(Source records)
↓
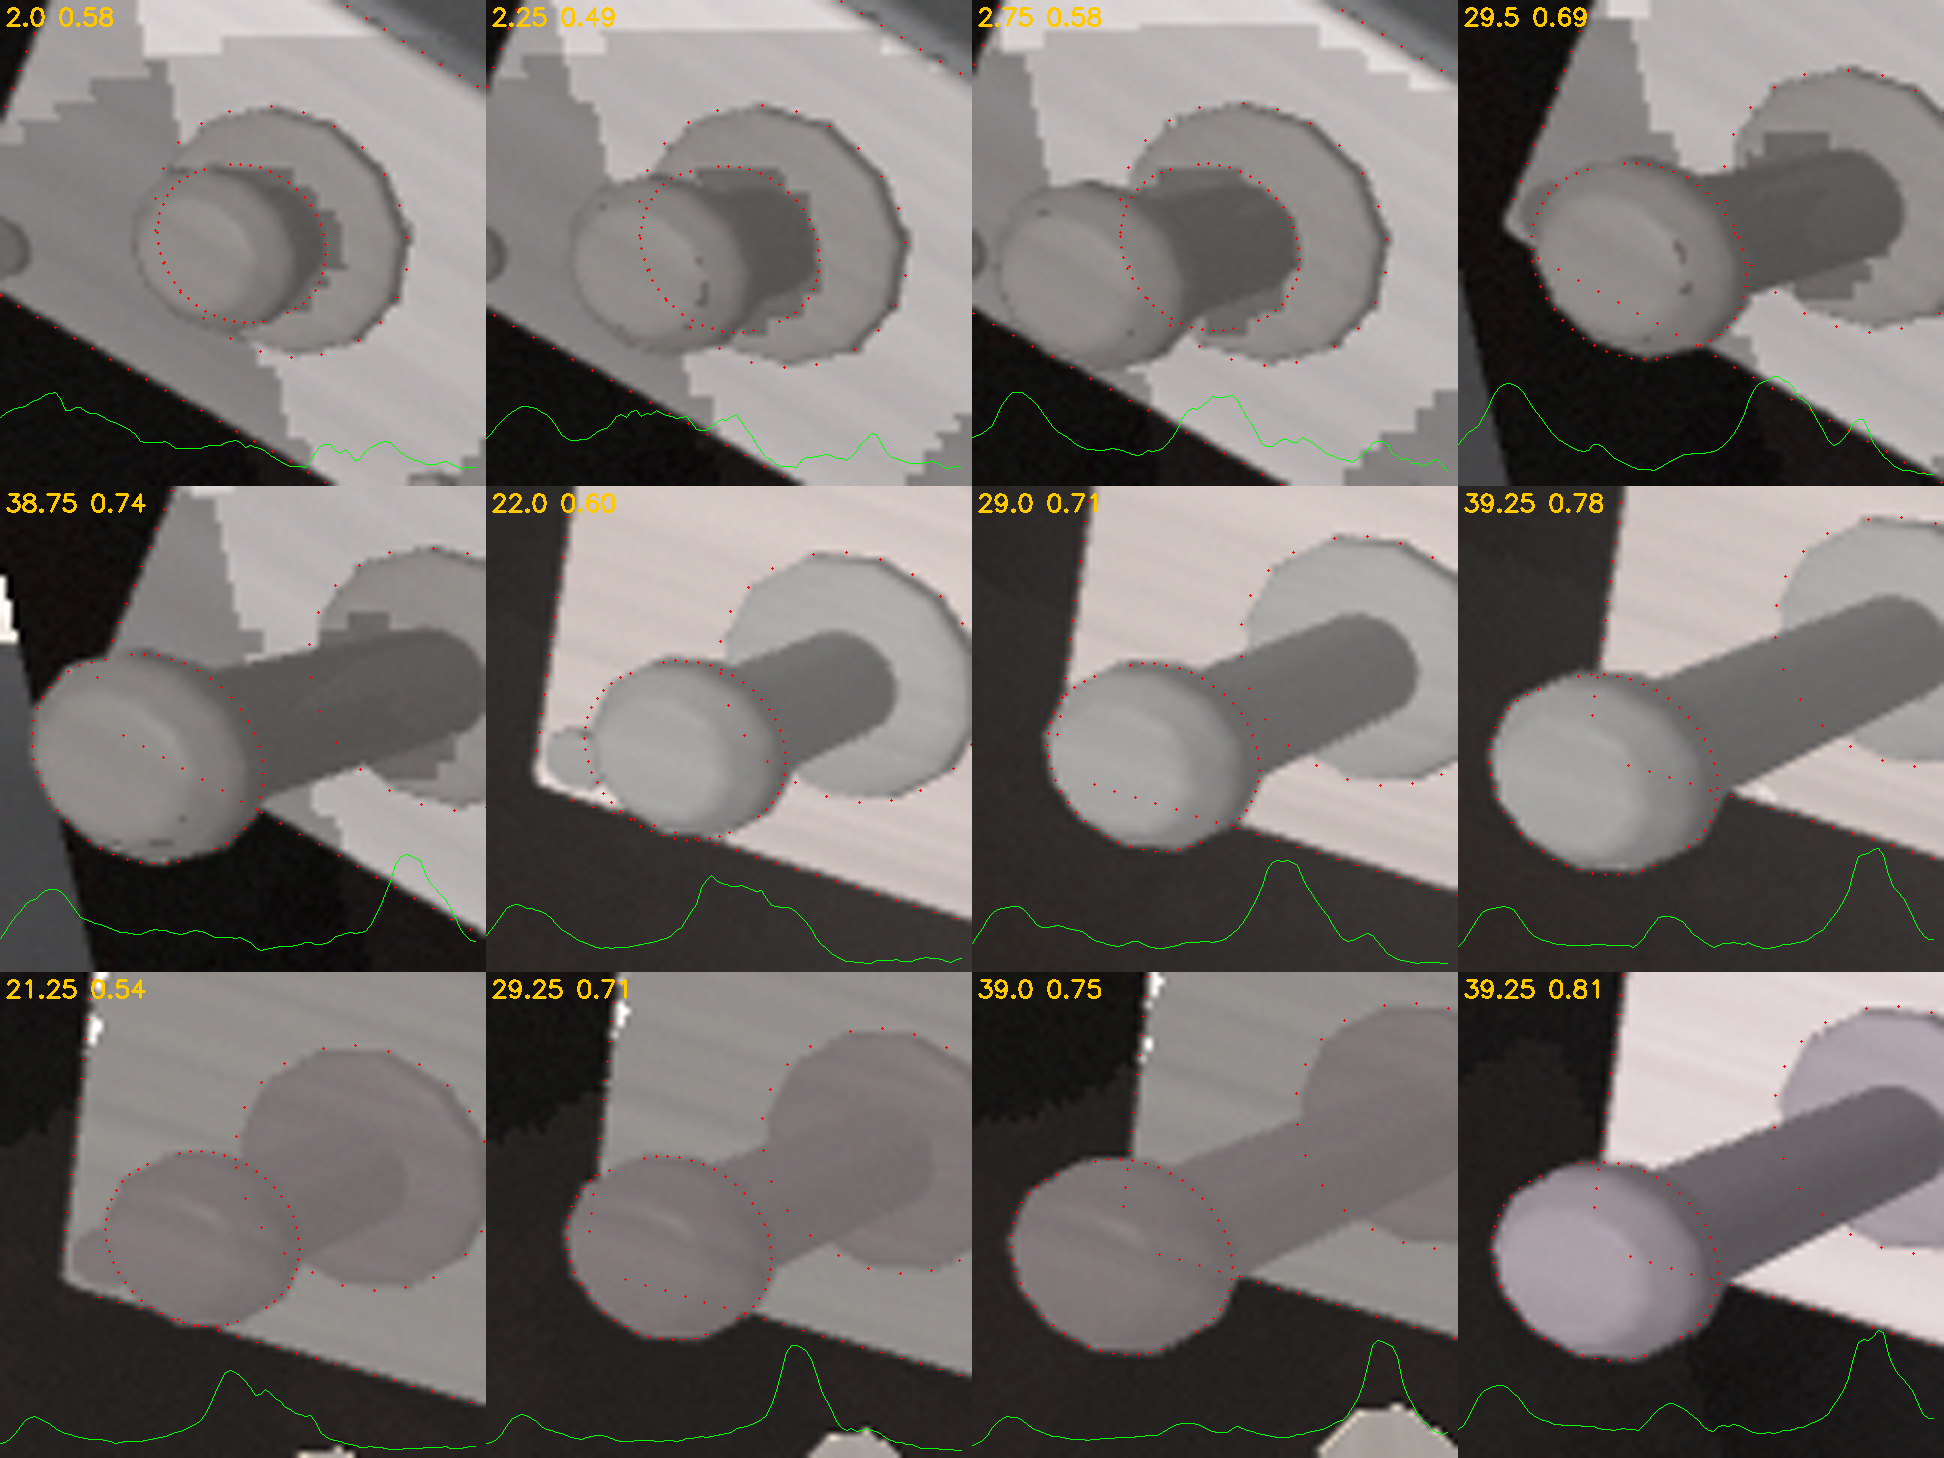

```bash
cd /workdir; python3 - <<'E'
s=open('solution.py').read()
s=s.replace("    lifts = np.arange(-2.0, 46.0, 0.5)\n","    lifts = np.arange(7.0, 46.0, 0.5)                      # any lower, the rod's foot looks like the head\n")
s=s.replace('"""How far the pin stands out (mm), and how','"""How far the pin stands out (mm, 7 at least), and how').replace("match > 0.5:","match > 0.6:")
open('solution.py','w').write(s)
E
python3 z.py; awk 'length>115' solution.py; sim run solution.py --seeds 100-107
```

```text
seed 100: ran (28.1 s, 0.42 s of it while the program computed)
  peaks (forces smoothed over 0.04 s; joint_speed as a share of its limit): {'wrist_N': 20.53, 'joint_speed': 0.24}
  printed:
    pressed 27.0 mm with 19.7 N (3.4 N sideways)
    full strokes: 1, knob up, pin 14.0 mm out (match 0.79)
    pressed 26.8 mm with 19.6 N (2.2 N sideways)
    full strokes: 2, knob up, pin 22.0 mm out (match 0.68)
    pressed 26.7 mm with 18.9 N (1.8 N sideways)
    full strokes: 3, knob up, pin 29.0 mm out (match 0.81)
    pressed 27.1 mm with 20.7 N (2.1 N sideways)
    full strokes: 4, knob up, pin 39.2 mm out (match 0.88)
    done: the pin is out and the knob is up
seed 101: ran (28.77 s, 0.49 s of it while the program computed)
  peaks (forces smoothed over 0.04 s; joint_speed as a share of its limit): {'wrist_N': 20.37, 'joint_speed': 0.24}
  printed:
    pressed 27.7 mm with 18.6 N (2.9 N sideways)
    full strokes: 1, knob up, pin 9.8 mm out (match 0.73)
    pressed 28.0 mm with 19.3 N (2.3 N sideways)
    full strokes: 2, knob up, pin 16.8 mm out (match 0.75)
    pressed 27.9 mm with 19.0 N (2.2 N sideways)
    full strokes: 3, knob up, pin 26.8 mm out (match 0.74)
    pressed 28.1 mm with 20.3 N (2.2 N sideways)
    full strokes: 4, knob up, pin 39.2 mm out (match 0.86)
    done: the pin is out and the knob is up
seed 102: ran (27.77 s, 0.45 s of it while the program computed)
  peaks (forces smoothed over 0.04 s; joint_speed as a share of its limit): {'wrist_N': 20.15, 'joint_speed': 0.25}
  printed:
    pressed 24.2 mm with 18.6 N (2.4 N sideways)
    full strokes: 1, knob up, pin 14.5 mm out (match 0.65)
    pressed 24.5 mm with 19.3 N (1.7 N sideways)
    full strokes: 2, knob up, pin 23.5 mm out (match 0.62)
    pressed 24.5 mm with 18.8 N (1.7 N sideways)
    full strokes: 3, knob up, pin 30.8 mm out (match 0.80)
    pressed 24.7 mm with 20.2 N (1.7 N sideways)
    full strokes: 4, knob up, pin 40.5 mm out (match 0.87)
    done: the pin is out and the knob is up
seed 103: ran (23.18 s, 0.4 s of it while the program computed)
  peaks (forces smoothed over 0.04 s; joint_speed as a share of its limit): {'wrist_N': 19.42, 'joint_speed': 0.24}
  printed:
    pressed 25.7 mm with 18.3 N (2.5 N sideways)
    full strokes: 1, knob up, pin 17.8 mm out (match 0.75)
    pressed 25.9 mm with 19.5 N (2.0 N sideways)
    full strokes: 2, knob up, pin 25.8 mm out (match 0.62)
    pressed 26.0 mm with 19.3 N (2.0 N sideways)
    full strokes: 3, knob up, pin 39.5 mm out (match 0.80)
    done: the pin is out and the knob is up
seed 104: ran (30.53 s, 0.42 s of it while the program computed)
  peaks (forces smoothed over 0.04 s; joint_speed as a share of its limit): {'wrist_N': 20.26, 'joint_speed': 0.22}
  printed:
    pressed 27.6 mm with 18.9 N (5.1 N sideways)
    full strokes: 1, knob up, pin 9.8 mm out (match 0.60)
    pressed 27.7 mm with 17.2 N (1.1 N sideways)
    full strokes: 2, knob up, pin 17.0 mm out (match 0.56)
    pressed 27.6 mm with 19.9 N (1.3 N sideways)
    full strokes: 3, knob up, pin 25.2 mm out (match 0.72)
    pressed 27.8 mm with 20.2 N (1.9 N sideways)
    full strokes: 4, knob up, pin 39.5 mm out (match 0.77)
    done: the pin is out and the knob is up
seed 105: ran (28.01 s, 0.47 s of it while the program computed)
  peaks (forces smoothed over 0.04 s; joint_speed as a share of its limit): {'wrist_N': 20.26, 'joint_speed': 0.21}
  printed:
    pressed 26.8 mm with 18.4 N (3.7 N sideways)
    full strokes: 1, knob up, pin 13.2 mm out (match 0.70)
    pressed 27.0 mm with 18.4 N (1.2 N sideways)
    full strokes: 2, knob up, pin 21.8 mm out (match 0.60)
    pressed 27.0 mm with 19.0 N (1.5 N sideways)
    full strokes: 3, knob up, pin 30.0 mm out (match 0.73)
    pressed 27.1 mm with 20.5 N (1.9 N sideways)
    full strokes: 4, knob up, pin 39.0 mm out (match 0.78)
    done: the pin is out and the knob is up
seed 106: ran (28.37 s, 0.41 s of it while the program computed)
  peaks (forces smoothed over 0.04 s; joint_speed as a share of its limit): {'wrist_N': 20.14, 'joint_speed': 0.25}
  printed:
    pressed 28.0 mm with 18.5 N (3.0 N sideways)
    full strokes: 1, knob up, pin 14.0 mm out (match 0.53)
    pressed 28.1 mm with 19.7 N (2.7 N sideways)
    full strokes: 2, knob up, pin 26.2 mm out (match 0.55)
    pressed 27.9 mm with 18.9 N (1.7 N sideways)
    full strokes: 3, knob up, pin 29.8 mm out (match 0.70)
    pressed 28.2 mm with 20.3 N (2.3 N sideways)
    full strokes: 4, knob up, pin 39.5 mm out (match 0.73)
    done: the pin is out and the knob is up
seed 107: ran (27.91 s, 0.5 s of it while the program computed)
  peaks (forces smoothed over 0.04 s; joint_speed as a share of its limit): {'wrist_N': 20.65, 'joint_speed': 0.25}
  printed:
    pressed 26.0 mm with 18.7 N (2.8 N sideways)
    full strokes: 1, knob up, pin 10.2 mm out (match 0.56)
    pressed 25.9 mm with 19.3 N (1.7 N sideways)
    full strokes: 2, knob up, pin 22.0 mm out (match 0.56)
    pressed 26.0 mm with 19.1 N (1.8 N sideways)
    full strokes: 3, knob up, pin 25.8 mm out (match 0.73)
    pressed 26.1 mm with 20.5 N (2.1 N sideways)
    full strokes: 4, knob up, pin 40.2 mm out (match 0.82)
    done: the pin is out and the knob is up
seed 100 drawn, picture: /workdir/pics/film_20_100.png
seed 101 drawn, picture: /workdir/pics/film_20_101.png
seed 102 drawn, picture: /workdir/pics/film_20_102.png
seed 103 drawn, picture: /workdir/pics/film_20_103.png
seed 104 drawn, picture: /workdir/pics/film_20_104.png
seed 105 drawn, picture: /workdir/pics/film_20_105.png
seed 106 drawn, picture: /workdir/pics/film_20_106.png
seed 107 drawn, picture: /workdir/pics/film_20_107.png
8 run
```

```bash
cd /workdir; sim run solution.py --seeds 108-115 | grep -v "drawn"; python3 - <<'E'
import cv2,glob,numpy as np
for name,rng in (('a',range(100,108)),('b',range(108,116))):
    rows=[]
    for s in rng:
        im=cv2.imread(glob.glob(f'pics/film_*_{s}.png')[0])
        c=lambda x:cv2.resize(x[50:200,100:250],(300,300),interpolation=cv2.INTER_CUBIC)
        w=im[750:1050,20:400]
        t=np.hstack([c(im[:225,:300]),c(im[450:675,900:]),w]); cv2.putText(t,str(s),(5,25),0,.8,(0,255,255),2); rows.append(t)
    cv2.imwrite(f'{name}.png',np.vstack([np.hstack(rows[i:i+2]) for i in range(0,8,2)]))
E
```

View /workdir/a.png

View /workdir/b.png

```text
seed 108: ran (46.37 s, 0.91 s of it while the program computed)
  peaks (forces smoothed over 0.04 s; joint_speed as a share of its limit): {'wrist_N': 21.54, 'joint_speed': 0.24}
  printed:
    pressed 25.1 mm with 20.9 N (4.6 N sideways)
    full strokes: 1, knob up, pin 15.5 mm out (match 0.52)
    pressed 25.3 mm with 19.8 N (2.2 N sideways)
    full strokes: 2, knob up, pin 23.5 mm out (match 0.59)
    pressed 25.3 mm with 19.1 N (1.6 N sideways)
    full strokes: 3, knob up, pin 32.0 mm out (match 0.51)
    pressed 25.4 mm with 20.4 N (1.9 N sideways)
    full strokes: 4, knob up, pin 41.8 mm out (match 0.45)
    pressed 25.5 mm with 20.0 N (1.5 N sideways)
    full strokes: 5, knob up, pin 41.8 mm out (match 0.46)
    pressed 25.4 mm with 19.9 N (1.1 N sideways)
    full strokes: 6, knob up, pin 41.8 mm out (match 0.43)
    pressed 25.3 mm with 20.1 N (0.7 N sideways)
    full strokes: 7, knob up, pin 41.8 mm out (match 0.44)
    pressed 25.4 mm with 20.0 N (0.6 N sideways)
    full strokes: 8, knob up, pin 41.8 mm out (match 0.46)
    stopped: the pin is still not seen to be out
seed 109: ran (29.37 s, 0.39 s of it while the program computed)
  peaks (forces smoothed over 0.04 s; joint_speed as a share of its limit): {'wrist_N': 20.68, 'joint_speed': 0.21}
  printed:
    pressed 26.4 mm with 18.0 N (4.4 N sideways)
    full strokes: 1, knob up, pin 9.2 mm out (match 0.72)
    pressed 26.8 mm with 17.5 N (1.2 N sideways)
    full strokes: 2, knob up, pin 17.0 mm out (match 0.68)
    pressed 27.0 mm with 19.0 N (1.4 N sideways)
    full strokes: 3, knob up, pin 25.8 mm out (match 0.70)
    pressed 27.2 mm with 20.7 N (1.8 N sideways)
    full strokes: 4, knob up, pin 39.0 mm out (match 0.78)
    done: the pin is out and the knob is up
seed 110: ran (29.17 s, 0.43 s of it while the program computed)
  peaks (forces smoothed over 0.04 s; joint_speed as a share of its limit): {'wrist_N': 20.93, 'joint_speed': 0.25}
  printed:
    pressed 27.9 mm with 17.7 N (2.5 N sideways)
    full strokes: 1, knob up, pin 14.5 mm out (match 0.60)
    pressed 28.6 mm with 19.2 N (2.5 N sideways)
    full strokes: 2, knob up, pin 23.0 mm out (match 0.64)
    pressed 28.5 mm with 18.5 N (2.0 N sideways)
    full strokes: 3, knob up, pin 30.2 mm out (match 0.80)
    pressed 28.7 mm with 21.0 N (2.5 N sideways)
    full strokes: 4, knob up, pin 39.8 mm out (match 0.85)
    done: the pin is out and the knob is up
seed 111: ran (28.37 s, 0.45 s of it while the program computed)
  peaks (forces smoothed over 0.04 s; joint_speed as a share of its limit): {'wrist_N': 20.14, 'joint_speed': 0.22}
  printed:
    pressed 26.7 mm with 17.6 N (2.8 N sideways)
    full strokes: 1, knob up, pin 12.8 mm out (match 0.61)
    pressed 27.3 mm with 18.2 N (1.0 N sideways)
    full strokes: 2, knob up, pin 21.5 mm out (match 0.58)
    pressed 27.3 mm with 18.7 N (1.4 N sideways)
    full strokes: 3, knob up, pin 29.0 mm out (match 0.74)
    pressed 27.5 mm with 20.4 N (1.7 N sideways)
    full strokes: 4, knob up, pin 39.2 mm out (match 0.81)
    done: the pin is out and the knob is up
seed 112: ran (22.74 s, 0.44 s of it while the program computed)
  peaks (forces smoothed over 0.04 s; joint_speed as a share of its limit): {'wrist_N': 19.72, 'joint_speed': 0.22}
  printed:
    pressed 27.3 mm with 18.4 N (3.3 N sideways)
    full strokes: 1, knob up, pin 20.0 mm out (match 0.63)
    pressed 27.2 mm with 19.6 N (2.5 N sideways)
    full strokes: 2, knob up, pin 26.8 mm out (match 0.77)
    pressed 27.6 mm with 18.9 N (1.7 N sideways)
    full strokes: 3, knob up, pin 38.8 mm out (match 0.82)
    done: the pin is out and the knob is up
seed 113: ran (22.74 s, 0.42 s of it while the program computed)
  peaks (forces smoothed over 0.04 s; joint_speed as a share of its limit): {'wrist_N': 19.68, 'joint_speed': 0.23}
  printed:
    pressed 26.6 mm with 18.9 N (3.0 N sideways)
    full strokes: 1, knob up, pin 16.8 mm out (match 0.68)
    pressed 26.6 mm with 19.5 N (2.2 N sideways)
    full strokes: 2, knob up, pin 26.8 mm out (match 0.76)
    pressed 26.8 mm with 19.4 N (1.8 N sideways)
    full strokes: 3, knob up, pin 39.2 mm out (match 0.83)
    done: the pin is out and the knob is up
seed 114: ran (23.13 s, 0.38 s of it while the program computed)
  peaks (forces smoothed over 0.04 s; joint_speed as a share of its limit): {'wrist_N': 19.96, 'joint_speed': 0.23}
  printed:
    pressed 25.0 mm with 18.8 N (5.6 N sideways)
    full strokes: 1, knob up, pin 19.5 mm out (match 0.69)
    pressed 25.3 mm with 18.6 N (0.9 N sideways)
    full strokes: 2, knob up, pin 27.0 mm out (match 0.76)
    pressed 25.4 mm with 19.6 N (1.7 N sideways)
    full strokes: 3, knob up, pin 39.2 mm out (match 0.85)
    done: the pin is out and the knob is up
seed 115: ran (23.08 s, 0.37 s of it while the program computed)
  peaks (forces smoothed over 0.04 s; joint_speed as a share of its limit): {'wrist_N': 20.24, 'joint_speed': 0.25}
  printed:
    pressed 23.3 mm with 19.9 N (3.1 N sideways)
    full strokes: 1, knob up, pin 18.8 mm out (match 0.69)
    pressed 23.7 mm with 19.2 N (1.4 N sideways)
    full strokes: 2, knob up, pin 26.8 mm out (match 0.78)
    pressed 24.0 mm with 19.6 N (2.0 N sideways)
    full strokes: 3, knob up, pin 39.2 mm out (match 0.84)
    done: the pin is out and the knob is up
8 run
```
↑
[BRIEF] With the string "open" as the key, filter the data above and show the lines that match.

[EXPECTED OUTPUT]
s=open('solution.py').read()
open('solution.py','w').write(s)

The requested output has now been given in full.